Having sealed the first letter, he started looking for the other one to Sofia. He looked on the table – no, not there. He looked under the table, not there either – nor any sign of it in the drawer.
“What are you looking for?” said his uncle.
“I’m looking for the other letter – the one to Sofia.”
His uncle started looking too.
“Where can it be?” said Pyotr Ivanych. “I couldn’t have thrown it out of the window…”
“Uncle, what have you gone and done? You used it to light your cigar!” Alexander said dejectedly, and picked up the charred remains of the letter.
“Did I really?” exclaimed his uncle. “But how could I have done?
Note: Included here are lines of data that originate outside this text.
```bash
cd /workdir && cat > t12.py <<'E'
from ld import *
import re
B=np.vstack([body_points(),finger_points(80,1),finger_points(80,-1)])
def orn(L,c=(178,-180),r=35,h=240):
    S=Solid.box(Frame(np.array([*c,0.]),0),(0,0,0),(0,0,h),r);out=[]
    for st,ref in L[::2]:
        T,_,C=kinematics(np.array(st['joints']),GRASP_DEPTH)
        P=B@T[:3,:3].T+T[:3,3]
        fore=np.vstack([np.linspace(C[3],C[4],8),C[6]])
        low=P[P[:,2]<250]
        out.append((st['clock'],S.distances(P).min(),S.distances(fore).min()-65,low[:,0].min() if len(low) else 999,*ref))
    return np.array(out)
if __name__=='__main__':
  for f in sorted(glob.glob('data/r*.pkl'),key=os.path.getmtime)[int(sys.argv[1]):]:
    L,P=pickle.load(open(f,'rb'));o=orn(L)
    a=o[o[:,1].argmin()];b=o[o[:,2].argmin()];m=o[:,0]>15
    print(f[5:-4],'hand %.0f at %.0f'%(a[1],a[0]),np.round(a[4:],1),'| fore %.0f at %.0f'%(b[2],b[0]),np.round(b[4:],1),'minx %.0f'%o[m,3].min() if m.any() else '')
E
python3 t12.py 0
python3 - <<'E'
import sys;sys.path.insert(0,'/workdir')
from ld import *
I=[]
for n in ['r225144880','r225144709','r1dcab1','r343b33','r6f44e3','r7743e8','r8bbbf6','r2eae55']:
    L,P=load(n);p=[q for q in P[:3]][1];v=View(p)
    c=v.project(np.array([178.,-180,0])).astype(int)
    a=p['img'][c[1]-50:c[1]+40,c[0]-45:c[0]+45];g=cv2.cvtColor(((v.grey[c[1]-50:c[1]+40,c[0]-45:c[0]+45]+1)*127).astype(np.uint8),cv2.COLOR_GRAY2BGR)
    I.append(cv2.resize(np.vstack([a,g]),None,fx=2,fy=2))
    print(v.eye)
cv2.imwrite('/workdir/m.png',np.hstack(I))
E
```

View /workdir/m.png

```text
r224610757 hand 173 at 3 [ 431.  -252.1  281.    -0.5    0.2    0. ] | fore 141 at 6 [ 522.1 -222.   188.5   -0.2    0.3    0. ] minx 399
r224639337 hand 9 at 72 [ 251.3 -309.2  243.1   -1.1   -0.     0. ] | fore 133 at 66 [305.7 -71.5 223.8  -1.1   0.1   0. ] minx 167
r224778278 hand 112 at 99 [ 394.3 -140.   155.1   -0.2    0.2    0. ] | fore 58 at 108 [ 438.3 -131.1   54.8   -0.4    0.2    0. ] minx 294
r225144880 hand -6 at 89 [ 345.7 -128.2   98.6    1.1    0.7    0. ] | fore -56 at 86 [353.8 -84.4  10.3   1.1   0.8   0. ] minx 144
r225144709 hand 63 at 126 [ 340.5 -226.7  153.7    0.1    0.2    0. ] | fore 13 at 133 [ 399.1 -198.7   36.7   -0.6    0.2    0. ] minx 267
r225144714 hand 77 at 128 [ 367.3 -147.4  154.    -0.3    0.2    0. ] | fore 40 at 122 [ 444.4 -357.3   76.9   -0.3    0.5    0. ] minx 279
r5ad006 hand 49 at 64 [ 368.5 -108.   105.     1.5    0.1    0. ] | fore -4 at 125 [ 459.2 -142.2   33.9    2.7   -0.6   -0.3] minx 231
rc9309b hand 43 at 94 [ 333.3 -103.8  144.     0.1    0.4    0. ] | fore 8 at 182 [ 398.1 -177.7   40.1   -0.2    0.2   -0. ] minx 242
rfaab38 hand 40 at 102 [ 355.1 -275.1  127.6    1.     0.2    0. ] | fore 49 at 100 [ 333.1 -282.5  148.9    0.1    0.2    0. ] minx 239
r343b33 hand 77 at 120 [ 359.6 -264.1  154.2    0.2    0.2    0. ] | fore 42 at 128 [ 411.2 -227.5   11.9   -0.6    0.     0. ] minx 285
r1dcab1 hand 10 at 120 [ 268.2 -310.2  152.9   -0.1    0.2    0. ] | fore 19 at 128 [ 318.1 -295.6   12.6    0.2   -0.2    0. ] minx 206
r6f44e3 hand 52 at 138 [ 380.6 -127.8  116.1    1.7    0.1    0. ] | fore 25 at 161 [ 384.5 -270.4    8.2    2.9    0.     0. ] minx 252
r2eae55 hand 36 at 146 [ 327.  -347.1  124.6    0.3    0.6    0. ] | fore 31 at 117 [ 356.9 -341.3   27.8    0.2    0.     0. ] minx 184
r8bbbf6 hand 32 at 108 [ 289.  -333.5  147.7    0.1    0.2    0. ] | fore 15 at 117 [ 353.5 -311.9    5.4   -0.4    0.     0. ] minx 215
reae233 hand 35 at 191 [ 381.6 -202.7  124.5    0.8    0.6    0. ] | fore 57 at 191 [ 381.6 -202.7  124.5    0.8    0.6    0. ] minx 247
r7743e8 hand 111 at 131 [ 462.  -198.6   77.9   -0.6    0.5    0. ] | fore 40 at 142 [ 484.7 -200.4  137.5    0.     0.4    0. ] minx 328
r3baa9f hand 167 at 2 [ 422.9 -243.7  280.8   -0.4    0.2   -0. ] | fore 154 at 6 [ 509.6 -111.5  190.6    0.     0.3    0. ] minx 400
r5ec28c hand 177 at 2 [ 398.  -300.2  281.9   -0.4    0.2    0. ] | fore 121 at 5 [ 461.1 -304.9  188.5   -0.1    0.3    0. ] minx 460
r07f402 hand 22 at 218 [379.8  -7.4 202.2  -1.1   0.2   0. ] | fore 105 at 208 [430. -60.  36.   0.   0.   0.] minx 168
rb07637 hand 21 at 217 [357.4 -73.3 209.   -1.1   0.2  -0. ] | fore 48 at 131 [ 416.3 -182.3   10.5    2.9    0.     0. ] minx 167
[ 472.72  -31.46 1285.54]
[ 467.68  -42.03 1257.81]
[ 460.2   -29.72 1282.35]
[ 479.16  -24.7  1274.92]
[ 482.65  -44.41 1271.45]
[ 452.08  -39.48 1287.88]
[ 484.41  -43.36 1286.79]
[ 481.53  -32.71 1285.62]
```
I just didn’t notice; and now I seem to have burnt something precious… but come to think of it… you know what, maybe it’s not such a bad thing from one point of view…”
“But, Uncle, I swear to God, it’s not good from any point of view,” Alexander said in despair.
“No, it really is a good thing. You won’t have time to rewrite it in time for the next post – and later on, you’ll have thought better of it, and you’ll be busy with your work and you won’t have time, and that way you will have done one less foolish thing.”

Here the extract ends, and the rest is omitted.